Space Command Will Help the U.S. Retake the Lead in Space

COMMENTARY Space Policy

Space Command Will Help the U.S. Retake the Lead in Space

Aug 23, 2019 3 min read

Commentary By

John Venable @JVVenable

Senior Research Fellow, Defense Policy

Fabio Van Loon

Spring 2019 member of the Young Leaders Program at The Heritage Foundation

For decades, our nation has promoted & sustained a policy of peaceful use of space, all the while taking full advantage of the military attributes this “high ground” has to offer. Sirintra Pumsopa/Getty Images

Key Takeaways

On Thursday, Aug. 29, the Defense Department will formally establish the U.S. Space Command as the 11th unified combatant command.

Foreign threats from space are real, but the president and this Congress are taking steps to help quell those threats.

If we do not expend the thought, the effort, and the money required, then another and more progressive nation will.

The space race is very much on, and the United States needs to up its game.

That was the message President Donald Trump conveyed in a series of speeches that began in March of 2018, and next week, his administration will take a major stride to do just that.

On Thursday, Aug. 29, the Defense Department will formally establish the U.S. Space Command as the 11th unified combatant command. This seminal event is the second in a series of steps that are impressive in scope, outlook, and impact.

For decades, our nation has promoted and sustained a policy of peaceful use of space, all the while taking full advantage of the military attributes this “high ground” has to offer. 

U.S. global positioning satellites (GPS), along with our space-based intelligence and communications platforms, have delivered asymmetrical advantages to our military since the days of Desert Storm—to the point that they have changed the way we fight.  

Russia and China have observed this transition, and they have developed their own significant military capabilities that can challenge the United States in space.
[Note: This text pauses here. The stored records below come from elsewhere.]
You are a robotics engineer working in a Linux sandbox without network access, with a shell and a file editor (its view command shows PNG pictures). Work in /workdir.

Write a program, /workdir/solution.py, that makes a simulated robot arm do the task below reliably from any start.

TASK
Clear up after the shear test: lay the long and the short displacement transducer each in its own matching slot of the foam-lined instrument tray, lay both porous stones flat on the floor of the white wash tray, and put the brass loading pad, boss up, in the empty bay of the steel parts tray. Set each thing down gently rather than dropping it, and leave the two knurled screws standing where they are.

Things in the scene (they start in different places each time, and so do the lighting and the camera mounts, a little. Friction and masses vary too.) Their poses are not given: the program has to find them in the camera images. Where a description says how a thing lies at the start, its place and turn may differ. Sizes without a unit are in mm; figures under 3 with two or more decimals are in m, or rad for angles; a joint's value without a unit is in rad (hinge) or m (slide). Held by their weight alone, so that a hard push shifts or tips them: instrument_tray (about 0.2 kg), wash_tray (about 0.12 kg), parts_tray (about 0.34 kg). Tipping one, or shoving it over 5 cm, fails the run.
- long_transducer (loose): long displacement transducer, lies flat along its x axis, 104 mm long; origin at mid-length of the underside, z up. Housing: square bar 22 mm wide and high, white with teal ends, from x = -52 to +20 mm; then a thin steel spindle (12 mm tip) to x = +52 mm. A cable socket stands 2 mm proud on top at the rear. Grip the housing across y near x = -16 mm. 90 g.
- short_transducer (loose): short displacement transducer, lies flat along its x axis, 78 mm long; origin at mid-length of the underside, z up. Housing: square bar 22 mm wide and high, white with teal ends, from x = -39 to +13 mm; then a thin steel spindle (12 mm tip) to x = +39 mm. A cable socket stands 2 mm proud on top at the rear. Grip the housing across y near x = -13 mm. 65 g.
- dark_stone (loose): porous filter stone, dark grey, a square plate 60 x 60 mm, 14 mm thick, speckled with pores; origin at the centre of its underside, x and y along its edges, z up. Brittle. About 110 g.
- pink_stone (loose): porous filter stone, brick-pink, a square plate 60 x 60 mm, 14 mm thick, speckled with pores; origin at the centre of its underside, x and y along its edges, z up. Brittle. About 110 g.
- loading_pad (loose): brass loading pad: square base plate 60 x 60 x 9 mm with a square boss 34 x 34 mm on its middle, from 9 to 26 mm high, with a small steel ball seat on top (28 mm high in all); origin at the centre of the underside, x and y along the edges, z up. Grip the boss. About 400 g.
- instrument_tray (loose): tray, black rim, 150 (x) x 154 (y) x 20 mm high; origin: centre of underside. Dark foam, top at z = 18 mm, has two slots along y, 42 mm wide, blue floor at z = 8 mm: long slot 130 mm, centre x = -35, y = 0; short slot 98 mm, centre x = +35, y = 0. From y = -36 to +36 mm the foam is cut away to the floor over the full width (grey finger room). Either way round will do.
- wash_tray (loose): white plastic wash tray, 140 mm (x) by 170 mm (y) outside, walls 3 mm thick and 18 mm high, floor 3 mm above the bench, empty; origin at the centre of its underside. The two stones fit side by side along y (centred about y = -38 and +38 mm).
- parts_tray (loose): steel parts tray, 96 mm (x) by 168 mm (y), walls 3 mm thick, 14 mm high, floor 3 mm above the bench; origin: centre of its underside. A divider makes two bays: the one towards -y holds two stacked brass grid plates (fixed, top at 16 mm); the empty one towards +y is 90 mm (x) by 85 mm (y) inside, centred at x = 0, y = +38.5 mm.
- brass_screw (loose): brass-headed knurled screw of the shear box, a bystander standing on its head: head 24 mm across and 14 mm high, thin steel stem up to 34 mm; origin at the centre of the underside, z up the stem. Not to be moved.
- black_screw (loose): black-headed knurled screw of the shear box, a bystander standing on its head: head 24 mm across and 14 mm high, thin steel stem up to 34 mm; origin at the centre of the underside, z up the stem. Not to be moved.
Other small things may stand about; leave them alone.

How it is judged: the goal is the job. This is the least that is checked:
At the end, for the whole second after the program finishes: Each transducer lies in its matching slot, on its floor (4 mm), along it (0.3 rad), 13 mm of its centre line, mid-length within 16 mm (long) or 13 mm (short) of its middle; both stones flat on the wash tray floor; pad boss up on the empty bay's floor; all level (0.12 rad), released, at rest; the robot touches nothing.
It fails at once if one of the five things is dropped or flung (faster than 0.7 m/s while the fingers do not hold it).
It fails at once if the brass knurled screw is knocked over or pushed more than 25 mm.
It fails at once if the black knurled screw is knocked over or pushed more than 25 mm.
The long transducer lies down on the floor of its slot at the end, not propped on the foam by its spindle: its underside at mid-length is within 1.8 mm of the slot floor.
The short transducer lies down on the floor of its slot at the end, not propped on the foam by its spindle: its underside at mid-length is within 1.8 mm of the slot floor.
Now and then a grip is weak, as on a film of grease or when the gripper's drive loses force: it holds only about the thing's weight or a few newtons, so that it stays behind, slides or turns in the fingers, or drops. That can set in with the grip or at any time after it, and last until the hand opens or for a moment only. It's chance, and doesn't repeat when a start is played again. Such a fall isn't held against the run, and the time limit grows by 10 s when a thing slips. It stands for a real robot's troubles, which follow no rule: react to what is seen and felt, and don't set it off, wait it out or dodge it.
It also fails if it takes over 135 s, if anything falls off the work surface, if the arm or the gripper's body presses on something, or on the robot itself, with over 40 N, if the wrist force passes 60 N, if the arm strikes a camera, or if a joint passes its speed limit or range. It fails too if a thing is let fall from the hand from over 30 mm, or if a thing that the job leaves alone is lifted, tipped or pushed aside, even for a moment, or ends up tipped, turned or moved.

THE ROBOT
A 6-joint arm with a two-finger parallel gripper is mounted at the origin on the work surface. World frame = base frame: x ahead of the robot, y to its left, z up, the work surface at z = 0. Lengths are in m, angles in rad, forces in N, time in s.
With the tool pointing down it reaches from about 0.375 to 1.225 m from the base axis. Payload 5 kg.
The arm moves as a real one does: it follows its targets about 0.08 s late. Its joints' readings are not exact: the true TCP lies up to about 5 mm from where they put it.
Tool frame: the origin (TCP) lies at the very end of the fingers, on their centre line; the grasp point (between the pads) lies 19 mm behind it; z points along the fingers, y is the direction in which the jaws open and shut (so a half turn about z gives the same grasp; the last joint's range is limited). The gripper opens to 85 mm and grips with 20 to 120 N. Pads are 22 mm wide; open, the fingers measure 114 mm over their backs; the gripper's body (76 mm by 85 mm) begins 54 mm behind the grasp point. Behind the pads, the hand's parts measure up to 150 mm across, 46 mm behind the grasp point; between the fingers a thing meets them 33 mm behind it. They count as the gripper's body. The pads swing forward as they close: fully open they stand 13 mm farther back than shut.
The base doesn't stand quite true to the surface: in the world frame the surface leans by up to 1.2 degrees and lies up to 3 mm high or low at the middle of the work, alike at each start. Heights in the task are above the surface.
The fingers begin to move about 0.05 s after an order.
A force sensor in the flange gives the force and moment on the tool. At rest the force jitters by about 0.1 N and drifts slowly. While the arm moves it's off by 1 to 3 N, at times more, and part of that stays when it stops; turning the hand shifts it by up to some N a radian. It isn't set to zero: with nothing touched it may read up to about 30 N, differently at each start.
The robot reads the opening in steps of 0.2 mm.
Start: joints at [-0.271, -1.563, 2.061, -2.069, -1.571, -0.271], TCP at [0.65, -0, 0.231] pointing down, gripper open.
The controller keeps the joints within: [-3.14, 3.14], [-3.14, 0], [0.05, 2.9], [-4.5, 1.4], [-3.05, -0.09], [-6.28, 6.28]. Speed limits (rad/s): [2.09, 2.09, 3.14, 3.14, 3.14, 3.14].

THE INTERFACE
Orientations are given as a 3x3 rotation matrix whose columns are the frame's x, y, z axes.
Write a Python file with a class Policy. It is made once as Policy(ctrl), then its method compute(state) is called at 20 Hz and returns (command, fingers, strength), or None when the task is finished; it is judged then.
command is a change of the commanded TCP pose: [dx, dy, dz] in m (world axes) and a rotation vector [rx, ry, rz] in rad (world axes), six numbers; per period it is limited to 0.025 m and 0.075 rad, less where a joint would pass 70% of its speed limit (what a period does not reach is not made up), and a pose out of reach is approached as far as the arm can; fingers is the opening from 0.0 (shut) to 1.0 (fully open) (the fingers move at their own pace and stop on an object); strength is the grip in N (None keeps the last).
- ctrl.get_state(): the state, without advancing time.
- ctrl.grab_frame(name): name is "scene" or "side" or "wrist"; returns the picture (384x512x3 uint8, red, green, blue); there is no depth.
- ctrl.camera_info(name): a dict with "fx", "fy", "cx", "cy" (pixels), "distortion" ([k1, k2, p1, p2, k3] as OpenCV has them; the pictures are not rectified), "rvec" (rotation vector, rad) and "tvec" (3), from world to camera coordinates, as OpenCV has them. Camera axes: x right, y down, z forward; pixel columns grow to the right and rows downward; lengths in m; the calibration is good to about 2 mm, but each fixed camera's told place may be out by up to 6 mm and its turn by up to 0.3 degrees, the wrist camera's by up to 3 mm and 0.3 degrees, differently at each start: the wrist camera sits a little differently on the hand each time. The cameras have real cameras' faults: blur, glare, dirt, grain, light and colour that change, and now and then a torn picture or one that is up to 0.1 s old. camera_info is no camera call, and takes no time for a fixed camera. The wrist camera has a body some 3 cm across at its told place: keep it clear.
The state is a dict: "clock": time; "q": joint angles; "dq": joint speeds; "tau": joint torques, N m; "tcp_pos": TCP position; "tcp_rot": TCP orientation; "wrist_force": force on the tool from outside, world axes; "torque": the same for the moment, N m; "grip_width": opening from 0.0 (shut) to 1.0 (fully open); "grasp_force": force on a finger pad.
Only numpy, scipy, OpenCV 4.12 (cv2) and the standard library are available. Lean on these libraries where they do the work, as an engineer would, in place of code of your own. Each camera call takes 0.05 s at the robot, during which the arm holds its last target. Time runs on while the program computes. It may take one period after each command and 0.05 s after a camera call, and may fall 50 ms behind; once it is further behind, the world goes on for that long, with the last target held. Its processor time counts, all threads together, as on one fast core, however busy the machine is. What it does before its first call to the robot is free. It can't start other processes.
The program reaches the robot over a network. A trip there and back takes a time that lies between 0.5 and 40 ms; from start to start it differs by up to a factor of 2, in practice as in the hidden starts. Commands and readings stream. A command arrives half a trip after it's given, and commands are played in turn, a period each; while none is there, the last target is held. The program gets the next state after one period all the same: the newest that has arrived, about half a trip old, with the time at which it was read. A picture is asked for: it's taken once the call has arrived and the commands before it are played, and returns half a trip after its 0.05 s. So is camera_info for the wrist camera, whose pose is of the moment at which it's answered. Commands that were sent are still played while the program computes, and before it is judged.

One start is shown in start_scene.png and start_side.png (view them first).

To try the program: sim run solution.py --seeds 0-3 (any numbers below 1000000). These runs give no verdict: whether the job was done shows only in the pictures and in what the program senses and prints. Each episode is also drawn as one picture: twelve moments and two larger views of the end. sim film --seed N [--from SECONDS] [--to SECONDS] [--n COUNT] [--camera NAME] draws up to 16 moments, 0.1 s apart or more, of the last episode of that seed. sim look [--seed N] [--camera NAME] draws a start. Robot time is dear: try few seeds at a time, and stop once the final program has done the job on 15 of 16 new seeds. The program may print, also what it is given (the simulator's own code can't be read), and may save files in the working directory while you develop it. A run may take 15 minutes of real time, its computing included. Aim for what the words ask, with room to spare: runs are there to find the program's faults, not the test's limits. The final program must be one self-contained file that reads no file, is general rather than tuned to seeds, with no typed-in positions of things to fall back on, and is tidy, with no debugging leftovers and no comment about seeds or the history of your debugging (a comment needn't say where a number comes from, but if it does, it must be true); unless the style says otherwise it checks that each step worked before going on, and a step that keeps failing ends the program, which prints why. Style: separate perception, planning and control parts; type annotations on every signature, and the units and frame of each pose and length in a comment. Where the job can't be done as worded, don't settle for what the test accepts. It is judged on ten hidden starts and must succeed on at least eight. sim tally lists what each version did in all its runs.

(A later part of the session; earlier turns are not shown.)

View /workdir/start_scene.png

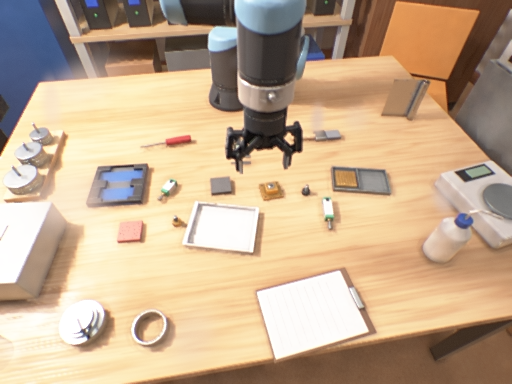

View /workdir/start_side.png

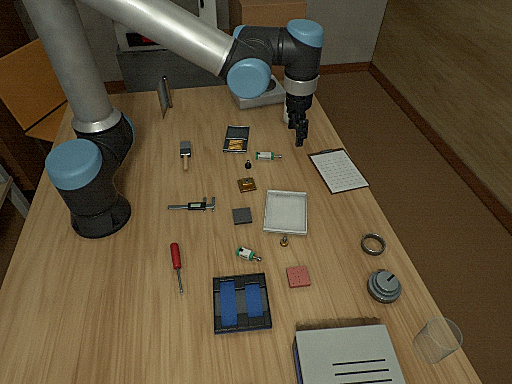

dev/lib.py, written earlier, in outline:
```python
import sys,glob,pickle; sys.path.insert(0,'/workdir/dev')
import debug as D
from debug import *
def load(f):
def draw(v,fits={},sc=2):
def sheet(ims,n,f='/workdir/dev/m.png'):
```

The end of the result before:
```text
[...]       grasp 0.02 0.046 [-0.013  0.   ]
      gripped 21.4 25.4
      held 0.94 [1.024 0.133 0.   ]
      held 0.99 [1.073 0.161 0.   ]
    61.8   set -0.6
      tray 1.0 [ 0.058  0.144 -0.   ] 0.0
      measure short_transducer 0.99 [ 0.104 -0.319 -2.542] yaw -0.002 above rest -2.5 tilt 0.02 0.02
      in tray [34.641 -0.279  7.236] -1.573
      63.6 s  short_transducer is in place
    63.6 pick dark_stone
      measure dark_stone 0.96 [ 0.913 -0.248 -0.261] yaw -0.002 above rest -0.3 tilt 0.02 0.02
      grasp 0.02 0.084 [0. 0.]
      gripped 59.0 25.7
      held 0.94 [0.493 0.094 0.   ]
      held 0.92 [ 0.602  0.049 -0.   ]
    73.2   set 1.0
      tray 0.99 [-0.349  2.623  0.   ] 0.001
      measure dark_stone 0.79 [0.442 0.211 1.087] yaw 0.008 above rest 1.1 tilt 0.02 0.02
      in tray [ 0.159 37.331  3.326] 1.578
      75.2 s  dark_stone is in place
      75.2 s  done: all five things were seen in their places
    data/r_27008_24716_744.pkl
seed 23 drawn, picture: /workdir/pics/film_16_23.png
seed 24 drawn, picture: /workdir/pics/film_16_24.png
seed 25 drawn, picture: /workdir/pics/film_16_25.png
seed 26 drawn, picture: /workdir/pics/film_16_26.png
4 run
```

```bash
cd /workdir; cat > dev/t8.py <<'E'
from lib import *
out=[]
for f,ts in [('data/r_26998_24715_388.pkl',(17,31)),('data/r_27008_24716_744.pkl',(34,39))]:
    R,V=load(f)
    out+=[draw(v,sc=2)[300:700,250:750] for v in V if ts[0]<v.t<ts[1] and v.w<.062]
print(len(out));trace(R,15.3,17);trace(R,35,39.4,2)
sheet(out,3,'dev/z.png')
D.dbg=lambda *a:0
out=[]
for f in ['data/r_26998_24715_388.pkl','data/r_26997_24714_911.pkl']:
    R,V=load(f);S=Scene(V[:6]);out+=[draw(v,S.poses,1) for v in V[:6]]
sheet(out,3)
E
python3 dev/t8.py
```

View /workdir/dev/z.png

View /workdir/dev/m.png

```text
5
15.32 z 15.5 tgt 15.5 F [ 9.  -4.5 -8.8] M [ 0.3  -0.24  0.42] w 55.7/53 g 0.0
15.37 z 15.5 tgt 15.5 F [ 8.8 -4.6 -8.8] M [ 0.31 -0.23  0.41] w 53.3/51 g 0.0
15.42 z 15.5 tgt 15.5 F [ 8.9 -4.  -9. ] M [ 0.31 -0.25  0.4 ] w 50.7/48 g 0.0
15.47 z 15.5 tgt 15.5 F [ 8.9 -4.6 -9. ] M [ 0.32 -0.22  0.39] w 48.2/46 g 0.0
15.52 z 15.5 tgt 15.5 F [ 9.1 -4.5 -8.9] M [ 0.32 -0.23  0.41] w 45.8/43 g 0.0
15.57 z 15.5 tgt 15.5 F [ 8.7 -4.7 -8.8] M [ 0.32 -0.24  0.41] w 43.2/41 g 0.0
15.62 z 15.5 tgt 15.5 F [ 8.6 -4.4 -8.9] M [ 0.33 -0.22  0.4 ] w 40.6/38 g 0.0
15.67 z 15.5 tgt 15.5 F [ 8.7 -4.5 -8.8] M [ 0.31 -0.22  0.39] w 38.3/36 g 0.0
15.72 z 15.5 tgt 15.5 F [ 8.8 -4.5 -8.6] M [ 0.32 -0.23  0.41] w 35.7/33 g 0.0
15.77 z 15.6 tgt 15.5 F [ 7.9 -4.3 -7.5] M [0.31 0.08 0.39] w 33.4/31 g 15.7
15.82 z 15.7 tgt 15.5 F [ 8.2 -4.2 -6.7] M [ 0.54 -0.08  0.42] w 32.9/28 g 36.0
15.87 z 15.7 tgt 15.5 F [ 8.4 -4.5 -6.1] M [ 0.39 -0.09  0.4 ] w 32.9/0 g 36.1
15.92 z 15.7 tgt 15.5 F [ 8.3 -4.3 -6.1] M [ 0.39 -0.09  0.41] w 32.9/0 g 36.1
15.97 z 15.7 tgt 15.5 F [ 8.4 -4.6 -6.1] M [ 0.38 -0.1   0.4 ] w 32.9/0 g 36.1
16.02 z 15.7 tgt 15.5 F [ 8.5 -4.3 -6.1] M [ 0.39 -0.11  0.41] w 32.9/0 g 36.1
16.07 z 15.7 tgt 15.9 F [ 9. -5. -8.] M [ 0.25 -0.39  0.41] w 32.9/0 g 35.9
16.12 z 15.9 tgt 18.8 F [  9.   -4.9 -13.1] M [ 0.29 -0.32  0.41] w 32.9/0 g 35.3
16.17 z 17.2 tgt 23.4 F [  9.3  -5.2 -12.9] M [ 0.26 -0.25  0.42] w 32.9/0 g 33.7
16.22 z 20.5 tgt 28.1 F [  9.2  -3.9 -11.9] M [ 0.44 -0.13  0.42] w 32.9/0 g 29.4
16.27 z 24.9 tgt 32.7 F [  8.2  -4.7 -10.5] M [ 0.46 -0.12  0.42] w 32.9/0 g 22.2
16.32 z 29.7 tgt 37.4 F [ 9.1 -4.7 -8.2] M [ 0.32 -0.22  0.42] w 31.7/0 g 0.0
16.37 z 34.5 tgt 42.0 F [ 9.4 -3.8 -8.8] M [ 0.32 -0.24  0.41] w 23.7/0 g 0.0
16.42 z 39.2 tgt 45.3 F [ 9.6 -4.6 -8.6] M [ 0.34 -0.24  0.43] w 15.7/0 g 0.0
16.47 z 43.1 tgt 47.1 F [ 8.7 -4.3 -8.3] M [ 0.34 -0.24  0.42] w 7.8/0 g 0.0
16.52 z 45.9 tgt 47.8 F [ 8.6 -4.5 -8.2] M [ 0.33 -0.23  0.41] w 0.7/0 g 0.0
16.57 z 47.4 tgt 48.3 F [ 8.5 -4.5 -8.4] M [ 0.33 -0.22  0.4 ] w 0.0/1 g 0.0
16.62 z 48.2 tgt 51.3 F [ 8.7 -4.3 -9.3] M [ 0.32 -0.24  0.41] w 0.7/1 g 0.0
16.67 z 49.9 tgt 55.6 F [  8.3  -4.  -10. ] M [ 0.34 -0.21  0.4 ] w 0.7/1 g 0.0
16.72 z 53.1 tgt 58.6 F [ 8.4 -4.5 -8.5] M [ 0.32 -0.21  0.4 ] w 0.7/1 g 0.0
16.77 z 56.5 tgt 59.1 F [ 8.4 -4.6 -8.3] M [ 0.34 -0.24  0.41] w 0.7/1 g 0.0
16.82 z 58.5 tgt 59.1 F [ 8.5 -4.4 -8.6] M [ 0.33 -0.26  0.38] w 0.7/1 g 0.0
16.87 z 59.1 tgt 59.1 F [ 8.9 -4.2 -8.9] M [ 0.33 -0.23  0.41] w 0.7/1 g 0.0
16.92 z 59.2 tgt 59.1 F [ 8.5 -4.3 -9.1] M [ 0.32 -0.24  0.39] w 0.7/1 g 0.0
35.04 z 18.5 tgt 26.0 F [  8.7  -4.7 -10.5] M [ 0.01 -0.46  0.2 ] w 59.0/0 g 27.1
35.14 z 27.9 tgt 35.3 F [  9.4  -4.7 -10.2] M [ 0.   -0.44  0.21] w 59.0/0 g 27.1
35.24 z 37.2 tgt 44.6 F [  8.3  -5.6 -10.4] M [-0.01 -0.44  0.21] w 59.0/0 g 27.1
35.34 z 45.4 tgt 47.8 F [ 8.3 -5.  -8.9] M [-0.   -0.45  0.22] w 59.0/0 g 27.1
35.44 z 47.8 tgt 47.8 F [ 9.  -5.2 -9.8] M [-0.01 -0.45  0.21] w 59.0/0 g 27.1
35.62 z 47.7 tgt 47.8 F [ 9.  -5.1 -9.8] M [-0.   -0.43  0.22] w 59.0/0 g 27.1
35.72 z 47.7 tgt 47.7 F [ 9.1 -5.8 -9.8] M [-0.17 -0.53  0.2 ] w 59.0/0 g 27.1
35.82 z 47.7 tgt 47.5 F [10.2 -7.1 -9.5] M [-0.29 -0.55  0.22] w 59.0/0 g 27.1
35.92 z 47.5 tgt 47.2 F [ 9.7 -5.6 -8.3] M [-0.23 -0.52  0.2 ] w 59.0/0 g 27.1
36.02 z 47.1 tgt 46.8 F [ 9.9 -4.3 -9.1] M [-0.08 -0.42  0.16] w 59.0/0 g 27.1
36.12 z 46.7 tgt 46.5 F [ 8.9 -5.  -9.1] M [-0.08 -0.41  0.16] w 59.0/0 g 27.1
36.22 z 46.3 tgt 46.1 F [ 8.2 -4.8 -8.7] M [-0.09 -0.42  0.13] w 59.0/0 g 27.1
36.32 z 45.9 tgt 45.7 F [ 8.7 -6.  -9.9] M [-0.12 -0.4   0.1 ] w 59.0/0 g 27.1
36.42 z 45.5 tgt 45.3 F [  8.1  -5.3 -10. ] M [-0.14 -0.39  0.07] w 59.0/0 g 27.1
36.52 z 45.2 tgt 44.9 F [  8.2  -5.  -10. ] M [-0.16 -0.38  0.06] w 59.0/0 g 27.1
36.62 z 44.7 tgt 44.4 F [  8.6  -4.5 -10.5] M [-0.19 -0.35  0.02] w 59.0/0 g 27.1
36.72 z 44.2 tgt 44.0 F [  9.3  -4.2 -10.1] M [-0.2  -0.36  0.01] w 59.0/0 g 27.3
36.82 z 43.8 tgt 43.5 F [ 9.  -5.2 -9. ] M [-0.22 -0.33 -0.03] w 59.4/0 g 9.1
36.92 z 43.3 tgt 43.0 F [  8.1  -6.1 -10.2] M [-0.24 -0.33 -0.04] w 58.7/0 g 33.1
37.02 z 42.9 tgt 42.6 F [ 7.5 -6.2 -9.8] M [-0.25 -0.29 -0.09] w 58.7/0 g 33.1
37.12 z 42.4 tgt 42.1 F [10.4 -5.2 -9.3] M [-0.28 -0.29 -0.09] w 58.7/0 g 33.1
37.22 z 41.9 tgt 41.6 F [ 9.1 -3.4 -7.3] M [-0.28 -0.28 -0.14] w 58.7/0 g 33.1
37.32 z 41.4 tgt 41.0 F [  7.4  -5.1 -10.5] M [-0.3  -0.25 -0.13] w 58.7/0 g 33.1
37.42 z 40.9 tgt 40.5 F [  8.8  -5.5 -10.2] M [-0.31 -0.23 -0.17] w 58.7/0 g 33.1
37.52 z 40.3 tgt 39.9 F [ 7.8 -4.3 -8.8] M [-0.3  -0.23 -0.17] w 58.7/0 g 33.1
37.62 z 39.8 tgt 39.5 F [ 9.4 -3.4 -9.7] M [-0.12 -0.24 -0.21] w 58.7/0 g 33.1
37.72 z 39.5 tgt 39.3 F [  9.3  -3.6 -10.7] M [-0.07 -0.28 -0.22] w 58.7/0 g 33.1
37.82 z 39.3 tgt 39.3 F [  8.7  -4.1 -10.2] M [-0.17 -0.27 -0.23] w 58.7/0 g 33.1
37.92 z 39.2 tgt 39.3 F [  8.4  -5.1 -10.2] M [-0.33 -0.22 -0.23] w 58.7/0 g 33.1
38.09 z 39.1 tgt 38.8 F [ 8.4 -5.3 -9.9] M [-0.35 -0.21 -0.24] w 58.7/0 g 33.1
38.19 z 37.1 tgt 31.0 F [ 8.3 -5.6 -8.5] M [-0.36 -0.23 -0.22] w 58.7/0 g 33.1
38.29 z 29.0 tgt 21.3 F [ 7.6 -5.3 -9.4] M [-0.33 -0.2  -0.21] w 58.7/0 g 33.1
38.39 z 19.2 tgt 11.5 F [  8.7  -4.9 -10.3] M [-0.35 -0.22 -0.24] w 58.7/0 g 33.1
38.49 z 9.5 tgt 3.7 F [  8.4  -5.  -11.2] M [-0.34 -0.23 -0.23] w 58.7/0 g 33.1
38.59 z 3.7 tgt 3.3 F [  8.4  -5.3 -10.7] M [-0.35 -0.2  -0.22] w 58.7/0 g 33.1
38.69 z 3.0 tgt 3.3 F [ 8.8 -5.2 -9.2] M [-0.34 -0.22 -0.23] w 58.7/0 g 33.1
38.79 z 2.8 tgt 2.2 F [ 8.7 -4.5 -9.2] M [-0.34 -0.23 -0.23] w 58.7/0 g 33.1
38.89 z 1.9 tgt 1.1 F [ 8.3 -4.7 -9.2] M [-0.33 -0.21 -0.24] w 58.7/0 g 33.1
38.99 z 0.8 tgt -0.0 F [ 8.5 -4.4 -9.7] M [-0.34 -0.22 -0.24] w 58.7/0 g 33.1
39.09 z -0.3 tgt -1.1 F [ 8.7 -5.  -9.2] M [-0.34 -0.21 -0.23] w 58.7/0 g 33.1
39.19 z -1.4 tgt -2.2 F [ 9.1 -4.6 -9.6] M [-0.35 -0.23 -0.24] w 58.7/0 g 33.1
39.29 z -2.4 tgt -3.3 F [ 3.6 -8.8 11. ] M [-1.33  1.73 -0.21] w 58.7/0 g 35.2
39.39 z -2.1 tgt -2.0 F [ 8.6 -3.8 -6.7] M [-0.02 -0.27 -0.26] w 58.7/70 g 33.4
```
Indeed, space must now be considered a full warfighting domain.   

In August of 2018, an independent study aptly titled the “Final Report on Organizational and Management Structure for the National Security Space Components of the Department of Defense” emerged from a bipartisan congressional directive. 

The report held several major recommendations that, once executed, would help to reestablish our dominance and protect our interests in the space domain.  

Last fall, the Trump administration moved on its first recommendation by establishing the Space Development Agency—a consolidated agency to direct and oversee the military’s space development. 

Prior to this agency, six different organizations were tasked with managing space equipment requirements, and eight others were charged with acquisition. This spread-out authority consistently led to program delays, cost overruns, and even system cancellations.  

The Space Development Agency will streamline acquisition to equip the Defense Department with cutting-edge technology that will outpace our near-peer competitors in the years ahead.  

The second step was detailed last December in a Presidential Space Memorandum directing the establishment of the U.S. Space Command. In the words of Gen. John Hyten, commander of U.S. Strategic Command, “We have to have a commander focused on it all the time from an operational perspective … somebody in the Pentagon that focuses their total attention on space all the time.” 

Just as Central Command handles military operations in the Middle East, Space Command will be charged with those same responsibilities in the domain of space.  

When Gen. Jay Raymond accepts command of that organization next week, he will inherit 87 units that cover the gamut—from missile warning, to satellite operations, space control, and space support. His job will be to organize, unify, and then focus that team on the new challenge: waging and winning a war in space.  

Unified combatant commanders receive forces that are trained and equipped by services established specifically for the air, land, and naval domains. Those services ingrain the tactics, standards, and doctrines that allow them to fight as a cohesive team.  

The independent report recommended that Congress fill that void for Space Command by establishing the Space Force.

In the heated political environment that currently envelopes Washington, it is hard to imagine how Congress might bridge the divide long enough to craft the legislation required to establish a new service. The fact that both the House and Senate versions of the 2020 National Defense Authorization Act do just that should get our attention.   

Foreign threats from space are real, but the president and this Congress are taking steps to help quell those threats. The administration’s comprehensive drive may very well put us back in the lead of space exploration. 

Securing space and reviving manned exploration won’t be cheap, but as Gen. James H. Doolittle said in 1959, “We, the United States of America, can be first. If we do not expend the thought, the effort, and the money required, then another and more progressive nation will. They will dominate space, and they will dominate the world.”  

The choice is ours, and this administration is making the right one.